Question

Determine the value of x such that the area of the triangle shown is 66 square mm.

Answer 1

Answer: Approximately x = 9.257976 millimeters

Work Shown

area = 0.5*base*height

66 = 0.5*(x+5)*x

2*66 = x(x+5)

132 = x^2+5x

x^2+5x-132 = 0

Use the quadratic formula.

Plug in: a = 1, b = 5, c = -132.

`x = (-b\pm√(b^2-4ac))/(2a)\\\\x = (-5\pm√((5)^2-4(1)(-132)))/(2(1))\\\\x = (-5\pm√(553))/(2)\\\\x \approx (-5\pm23.515952)/(2)\\\\x \approx (-5+23.515952)/(2) \ \text{ or } \ x \approx (-5-23.515952)/(2)\\\\x \approx (18.515952)/(2) \ \text{ or } \ x \approx (-28.515952)/(2)\\\\x \approx 9.257976 \ \text{ or } \ x \approx -14.257976\\\\`

Ignore the negative x value. A negative side length is not possible.

Therefore, the value of x is roughly x = 9.257976

This is exactly equal to
`(-5+√(553))/(2)`

Meaning that
`(-5+√(553))/(2) \approx 9.257976`

I think a decimal value of x makes the most sense here.
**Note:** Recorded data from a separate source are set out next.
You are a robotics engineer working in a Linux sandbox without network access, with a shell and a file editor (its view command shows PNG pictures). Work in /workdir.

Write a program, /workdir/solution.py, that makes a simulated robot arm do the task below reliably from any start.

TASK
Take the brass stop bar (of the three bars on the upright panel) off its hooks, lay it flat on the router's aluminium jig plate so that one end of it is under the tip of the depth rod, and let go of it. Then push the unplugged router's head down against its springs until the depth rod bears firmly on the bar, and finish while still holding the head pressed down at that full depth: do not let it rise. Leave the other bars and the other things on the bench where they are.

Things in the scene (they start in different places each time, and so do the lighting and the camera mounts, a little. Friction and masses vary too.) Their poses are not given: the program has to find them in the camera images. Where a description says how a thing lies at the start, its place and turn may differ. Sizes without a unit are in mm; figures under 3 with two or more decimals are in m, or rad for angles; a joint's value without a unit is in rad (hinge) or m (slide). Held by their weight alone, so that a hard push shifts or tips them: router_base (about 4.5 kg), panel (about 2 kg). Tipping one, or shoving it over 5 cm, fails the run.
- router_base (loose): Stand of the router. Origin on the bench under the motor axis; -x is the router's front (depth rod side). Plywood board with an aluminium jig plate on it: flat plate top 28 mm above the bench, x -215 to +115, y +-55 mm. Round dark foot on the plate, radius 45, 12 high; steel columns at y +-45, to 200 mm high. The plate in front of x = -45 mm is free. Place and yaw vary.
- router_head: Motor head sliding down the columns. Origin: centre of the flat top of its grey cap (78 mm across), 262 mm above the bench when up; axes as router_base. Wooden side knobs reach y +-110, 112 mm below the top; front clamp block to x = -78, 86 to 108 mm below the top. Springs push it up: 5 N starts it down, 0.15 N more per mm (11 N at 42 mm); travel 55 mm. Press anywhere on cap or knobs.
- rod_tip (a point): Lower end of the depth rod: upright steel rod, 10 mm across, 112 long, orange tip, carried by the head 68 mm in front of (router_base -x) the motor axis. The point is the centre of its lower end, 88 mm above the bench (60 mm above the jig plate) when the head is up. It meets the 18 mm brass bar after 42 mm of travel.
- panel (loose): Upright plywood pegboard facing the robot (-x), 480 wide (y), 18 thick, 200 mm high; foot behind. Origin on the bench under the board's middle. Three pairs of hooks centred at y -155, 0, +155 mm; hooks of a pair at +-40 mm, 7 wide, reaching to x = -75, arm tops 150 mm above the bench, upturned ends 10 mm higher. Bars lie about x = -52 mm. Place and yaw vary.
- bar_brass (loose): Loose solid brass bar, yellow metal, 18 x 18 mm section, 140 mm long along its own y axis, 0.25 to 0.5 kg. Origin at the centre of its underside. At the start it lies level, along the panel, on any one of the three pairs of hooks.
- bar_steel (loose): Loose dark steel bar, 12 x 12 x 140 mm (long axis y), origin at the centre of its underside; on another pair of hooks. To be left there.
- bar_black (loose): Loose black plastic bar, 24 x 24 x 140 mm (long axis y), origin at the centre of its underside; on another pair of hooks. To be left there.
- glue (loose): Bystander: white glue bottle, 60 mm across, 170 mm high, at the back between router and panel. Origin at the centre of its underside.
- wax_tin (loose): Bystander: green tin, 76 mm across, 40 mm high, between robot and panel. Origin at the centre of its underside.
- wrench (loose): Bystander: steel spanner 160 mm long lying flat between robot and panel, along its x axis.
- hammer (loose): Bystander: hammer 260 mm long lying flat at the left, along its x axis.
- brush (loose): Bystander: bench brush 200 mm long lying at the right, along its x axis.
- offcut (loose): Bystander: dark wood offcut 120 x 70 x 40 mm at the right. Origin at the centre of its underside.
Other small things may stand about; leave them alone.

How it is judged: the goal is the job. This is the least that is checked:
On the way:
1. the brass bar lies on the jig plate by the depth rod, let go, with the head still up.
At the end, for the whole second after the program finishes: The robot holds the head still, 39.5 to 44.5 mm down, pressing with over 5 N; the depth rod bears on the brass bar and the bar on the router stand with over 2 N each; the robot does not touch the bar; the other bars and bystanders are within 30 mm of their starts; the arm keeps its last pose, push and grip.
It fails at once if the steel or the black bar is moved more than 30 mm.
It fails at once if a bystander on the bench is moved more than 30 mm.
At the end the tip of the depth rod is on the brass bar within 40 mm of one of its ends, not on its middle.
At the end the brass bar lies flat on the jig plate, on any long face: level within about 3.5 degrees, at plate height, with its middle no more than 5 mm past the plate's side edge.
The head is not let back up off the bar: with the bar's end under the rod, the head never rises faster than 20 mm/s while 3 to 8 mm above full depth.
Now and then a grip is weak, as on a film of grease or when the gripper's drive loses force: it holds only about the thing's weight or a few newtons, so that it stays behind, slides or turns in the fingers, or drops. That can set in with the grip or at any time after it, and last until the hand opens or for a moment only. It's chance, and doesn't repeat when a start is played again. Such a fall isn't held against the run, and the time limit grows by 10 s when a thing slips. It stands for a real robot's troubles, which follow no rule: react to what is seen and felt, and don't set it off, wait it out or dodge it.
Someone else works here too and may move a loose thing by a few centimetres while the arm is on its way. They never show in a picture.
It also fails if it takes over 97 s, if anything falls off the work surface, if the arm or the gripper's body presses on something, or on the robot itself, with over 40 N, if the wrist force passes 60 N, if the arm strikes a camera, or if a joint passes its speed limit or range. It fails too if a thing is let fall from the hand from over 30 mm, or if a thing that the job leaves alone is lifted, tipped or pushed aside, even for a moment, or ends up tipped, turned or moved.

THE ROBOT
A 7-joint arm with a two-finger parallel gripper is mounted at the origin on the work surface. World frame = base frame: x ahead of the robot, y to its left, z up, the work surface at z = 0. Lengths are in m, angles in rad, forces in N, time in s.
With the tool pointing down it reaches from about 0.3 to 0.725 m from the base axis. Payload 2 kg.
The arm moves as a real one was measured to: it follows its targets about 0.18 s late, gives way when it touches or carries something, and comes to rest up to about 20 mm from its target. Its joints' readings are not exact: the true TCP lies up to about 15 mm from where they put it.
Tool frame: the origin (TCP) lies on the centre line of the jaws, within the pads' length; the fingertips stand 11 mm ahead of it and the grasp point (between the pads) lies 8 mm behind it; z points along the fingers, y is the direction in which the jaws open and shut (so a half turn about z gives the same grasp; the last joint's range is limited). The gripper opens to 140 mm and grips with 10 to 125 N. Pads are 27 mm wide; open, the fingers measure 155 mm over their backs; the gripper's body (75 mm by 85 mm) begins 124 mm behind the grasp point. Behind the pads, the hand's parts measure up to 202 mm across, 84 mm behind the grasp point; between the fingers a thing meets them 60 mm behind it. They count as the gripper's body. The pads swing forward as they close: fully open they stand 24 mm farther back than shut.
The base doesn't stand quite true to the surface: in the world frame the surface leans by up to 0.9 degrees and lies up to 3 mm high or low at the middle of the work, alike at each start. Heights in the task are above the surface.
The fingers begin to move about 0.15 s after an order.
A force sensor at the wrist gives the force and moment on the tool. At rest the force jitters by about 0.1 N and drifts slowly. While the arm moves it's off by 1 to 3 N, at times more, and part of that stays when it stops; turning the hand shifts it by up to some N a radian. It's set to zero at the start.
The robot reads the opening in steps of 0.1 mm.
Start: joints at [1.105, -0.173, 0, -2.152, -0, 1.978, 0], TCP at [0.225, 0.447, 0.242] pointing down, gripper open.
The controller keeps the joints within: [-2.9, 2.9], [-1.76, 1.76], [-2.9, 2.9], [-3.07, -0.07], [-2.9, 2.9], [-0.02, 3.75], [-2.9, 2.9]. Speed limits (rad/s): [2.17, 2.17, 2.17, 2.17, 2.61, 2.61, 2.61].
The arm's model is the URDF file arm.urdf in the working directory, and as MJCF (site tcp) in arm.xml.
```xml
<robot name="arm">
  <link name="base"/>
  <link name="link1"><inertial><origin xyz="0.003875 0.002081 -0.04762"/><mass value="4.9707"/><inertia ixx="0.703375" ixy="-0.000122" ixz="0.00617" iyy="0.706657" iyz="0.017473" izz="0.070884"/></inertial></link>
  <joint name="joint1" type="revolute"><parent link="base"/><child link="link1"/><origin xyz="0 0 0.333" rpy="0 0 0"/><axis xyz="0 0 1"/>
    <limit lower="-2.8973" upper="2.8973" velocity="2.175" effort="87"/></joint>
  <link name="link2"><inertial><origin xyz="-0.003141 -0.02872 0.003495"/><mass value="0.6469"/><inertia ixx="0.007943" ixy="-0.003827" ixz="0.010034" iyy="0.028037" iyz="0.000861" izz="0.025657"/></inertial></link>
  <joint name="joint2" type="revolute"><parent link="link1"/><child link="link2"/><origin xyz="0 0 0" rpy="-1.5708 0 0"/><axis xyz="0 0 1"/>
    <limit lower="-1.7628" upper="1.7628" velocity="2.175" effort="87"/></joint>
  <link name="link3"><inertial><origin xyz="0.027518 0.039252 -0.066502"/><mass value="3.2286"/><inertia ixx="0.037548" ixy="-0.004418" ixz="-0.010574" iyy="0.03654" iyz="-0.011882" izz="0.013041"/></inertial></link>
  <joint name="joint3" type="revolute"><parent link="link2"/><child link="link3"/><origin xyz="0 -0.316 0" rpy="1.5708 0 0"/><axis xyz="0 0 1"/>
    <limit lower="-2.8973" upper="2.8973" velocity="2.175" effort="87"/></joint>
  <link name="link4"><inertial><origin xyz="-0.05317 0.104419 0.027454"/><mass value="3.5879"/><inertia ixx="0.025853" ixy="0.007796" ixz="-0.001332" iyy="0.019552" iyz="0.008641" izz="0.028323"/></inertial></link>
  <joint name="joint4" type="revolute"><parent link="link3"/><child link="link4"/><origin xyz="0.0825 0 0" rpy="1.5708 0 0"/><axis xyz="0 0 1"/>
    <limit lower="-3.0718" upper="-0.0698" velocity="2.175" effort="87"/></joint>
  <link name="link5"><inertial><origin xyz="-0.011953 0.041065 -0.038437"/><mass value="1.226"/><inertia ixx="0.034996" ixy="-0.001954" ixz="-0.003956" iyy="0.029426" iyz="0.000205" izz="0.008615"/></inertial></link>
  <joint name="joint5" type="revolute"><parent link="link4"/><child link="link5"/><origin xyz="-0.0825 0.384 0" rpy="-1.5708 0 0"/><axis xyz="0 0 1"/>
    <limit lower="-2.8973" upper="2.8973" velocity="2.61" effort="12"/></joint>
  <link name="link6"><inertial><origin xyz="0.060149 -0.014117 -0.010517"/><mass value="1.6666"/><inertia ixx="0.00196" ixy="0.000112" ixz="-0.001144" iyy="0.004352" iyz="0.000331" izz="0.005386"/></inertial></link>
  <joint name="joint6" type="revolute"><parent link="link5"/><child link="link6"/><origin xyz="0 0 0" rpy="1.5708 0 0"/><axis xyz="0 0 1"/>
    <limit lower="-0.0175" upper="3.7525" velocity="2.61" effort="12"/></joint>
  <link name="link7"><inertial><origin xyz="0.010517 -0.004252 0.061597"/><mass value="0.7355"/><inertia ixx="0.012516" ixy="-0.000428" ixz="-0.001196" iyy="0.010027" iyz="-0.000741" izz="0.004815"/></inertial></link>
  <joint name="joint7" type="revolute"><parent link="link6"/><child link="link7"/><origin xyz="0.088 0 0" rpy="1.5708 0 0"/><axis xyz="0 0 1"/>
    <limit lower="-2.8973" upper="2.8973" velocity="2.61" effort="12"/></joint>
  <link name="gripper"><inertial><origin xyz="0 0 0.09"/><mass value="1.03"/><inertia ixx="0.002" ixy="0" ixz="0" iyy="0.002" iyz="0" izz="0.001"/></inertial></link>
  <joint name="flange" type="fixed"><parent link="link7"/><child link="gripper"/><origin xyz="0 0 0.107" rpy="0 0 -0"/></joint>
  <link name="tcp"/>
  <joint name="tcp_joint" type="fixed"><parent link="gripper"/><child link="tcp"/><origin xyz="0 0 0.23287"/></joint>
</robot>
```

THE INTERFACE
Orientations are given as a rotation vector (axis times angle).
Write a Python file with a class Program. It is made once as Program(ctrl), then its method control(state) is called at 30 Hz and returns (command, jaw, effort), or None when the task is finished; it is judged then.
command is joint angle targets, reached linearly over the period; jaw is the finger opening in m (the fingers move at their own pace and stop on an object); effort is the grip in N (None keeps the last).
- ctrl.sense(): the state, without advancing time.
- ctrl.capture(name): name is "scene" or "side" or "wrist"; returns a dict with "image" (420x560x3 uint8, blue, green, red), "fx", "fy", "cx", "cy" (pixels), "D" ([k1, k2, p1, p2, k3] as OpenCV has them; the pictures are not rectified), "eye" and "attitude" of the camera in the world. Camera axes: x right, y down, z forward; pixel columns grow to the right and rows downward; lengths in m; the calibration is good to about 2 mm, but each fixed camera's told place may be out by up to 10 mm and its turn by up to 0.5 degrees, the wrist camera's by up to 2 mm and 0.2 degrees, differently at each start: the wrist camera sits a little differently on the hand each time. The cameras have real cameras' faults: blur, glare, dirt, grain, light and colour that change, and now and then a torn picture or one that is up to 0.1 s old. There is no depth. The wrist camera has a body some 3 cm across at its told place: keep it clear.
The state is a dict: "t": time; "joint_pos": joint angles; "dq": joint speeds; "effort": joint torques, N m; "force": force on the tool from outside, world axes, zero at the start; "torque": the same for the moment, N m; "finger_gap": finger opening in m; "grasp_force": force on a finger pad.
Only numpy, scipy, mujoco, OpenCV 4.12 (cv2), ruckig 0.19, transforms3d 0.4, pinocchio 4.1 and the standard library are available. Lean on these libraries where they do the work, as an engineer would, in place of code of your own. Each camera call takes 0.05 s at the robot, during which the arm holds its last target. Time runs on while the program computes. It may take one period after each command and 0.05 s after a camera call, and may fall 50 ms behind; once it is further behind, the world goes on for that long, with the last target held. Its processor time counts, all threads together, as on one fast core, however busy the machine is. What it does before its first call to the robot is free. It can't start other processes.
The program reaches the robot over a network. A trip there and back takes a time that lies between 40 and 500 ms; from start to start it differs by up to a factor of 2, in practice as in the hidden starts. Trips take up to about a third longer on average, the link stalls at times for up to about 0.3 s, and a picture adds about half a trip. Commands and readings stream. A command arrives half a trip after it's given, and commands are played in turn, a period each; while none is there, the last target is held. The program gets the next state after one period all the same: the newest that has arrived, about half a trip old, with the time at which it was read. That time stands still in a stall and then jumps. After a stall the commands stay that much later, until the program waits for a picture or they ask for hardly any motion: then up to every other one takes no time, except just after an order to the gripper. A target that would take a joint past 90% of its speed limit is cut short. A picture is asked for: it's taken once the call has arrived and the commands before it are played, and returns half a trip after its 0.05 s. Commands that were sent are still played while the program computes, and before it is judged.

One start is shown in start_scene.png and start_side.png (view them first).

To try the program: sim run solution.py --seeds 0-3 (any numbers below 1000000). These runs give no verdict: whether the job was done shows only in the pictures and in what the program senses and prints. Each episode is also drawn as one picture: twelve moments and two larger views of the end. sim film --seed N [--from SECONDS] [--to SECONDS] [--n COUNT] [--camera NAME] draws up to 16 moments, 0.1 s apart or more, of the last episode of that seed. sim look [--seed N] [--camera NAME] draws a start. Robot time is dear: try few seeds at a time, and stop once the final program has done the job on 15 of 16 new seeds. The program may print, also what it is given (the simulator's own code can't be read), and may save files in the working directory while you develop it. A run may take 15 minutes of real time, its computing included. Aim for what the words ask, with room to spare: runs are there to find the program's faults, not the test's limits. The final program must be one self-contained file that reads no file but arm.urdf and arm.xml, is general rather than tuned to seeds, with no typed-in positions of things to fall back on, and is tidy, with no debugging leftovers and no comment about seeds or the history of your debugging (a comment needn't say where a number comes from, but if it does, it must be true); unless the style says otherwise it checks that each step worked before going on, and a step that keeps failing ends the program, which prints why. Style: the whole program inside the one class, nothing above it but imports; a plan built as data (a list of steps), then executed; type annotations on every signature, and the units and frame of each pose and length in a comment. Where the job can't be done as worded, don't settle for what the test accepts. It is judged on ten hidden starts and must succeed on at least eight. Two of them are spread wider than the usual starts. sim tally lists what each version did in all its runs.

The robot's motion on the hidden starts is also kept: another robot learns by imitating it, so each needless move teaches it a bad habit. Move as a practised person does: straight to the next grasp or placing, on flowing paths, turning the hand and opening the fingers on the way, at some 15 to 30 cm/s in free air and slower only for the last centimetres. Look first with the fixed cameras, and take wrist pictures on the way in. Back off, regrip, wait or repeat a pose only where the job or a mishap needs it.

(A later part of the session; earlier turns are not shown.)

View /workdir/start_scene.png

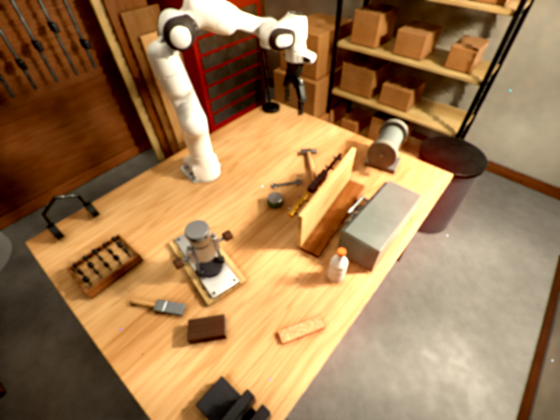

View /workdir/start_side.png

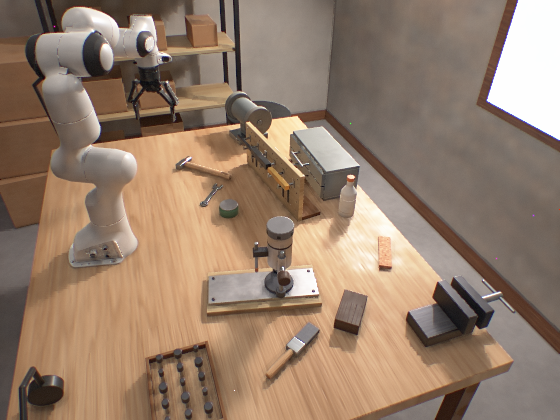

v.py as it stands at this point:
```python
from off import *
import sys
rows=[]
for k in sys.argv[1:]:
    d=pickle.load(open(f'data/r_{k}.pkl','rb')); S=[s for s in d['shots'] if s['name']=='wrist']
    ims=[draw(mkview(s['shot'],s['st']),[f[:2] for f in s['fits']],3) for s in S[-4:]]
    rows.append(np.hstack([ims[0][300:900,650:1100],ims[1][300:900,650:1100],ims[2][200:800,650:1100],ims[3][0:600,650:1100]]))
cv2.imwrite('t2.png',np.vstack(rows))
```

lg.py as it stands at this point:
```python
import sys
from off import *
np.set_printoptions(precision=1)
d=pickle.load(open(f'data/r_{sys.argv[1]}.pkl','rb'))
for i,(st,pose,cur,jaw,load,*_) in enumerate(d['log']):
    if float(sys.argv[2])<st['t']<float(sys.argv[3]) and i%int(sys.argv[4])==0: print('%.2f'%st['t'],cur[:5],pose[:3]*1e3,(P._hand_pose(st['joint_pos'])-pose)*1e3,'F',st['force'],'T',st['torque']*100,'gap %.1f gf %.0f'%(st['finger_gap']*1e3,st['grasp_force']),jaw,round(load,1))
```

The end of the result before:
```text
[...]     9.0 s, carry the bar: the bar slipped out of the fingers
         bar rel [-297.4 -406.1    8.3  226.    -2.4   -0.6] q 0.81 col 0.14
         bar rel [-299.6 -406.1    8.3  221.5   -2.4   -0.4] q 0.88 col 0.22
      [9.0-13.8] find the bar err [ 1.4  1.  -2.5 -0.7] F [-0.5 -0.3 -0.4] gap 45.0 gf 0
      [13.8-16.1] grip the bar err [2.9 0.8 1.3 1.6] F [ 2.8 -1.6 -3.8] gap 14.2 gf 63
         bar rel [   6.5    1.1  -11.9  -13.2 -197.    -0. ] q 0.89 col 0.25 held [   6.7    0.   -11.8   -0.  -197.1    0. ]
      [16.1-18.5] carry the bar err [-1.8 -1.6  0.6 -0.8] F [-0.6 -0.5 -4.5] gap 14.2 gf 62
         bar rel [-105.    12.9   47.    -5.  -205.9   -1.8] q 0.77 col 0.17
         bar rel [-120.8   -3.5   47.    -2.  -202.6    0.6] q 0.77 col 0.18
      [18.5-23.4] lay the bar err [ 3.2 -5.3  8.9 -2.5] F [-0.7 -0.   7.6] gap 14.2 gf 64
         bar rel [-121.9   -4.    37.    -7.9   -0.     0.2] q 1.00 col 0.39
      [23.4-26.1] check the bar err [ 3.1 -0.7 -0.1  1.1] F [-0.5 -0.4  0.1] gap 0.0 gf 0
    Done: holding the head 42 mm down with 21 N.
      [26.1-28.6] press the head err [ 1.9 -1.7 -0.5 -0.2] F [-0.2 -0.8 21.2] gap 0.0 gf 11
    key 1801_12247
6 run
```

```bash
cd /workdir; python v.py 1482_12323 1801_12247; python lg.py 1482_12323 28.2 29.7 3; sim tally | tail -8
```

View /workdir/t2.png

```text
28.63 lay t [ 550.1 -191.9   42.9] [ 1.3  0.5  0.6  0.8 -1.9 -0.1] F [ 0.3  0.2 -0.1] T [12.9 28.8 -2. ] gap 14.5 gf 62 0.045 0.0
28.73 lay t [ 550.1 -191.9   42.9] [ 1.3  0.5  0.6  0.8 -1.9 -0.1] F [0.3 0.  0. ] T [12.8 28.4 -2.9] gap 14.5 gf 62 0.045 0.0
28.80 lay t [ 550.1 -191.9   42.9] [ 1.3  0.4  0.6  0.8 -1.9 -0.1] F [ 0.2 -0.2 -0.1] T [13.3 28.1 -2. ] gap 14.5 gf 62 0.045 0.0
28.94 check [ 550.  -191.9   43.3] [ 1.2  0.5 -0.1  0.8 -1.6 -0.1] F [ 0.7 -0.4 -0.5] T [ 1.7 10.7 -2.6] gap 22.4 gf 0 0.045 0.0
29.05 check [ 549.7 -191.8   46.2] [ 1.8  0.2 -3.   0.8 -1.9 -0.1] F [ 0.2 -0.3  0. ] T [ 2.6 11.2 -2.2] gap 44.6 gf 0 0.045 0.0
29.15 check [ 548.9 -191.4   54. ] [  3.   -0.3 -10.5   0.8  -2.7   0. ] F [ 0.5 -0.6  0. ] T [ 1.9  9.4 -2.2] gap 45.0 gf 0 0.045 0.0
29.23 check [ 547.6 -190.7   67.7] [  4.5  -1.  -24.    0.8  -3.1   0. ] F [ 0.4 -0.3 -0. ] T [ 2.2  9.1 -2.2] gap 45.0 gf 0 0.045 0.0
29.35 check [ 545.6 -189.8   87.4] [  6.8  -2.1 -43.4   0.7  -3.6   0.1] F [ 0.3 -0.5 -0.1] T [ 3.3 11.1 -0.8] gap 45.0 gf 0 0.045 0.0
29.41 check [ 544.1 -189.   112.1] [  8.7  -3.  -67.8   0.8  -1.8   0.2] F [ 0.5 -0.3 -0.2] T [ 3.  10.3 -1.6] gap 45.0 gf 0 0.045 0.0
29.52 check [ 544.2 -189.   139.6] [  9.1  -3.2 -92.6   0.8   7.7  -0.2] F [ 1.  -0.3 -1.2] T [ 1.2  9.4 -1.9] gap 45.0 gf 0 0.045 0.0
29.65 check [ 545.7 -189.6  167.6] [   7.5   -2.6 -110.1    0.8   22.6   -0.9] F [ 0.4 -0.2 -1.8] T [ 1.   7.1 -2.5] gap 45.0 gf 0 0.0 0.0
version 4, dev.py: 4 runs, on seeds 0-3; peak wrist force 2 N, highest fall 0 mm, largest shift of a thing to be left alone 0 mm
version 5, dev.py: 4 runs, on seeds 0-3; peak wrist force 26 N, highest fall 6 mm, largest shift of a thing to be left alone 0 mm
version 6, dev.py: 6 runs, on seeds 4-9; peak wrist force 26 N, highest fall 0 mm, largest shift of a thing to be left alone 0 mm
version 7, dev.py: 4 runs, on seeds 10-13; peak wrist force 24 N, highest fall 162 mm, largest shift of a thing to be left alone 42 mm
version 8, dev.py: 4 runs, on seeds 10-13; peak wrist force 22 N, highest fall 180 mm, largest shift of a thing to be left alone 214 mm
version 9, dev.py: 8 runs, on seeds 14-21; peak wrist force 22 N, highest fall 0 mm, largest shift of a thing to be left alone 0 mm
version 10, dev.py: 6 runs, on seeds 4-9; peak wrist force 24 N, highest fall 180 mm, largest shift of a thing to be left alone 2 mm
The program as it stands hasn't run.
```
That way we can visualize how long each side of this triangle is.

Answer 2

`x=(-5+√(553))/(2)`

Explanation:

The area of a right triangle is half the product of its two legs,
`a` and
`b`:

`\boxed{\textsf{Area}=(1)/(2)ab}`

Given values:

• 
  `\textsf{Leg 1:}\quad a = x`
• 
  `\textsf{Leg 2:}\quad b = x + 5`
• 
  `\textsf{Area} = 66 \; \sf mm^2`

To determine the value of x, begin by substituting the values into the area formula:

`66=(1)/(2)\cdot x \cdot (x+5)`

Multiply both sides of the equation by 2 to eliminate the fraction:

`132=x(x+5)`

Expand the right side by multiplying x with each term inside the parentheses:

`132=x^2+5x`

Rearrange the equation into a quadratic equation, setting it equal to zero:

`x^2+5x-132=0`

Now, solve this quadratic equation for x by using the quadratic formula:

`\boxed{\begin{array}{l}\underline{\sf Quadratic\;Formula}\\\\x=(-b \pm √(b^2-4ac))/(2a)\\\\\textsf{when} \;ax^2+bx+c=0 \\\end{array}}`

In this case:

• a = 1
• b = 5
• c = -132

Plug these values into the formula:

`x=(-(5) \pm √((5)^2-4(1)(-132)))/(2(1))`

Now, calculate the values of x:

`x=(-5\pm √(25+528))/(2)`

`x=(-5\pm √(553))/(2)`

As length is positive, the only valid value of x is:

`\large\boxed{\boxed{x=(-5+√(553))/(2)}}`

`\hrulefill`

Additional Notes

The decimal value of x, rounded the nearest thousandth, is 9.258.